You are bodiless when you arrive at PAM. Choosing an avatar from a bank of emojis allows visitors to be embodied. You see other gallery-goers in the form of emojis floating about the space. When the gallery is closed, as it is between exhibitions, you land on an image of a desktop, the familiar display of icons on a home computer and, for Dave Greber’s solo exhibition, an image of a wooden desktop on which a book, Home Office (the exhibition title) sits. Your avatar can retrieve a glass of virtual wine from a table before moving through the exhibition.

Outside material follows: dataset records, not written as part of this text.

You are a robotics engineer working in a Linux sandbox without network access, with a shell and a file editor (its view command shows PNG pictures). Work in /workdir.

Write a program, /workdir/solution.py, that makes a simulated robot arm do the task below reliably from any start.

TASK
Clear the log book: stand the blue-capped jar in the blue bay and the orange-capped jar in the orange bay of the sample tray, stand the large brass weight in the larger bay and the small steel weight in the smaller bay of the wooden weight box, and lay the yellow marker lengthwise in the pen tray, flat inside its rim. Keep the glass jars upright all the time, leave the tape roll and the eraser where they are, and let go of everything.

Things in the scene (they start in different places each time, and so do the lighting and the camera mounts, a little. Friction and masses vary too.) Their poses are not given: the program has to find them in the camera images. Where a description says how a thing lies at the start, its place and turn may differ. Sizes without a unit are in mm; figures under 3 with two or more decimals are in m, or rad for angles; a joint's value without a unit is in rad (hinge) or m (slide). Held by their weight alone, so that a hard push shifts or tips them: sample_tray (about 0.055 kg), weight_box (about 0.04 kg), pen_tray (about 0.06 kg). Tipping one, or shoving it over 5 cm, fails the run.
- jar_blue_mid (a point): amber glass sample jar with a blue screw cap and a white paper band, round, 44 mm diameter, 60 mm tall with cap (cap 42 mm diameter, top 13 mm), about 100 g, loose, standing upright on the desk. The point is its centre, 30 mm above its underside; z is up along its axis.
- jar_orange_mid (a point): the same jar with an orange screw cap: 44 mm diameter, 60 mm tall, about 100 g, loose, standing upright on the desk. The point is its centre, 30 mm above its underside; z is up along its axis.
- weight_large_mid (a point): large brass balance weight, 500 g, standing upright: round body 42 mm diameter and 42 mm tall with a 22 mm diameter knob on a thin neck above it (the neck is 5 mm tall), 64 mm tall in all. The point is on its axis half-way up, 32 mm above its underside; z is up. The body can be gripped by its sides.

Prehistoric humans made art on cave walls. To this day, viewers stand where those artists stood in the dark. This ancient impulse to make art had nothing to do with a gallery system. Then agriculture happened, and private property, and eventually those with wealth and power filled their rooms with art, which had become a symbol of privilege. When palaces could no longer hold royal collections, outbuildings were built, the first galleries and museums. Academies formed, and they also became arbiters of taste and value in Western art. In the late nineteenth century, artists and dealers began to self-emancipate and form commercial galleries around the showing and selling of art, for the most part, paintings and drawings.

Digital artists have been making and sharing their work since computer art arrived in the 1950s or 60s depending on who you ask. Like cave art, digital art was made from the impulse to create, using newly available technology rather than pigments or stone. Digital art has been shown in art museums and galleries, but the inescapable fact is that these spaces were developed to house and exhibit objects. This is the context into which digital art has tried to fit in.

The white cube model of a gallery provides not only space, but context, signifying that what’s inside its walls holds meaning beyond its raw material, beyond its face value. In the expanse of the internet, digital artists need spaces to show their work, and to connect and belong. PAM provides a welcoming, well-lighted space.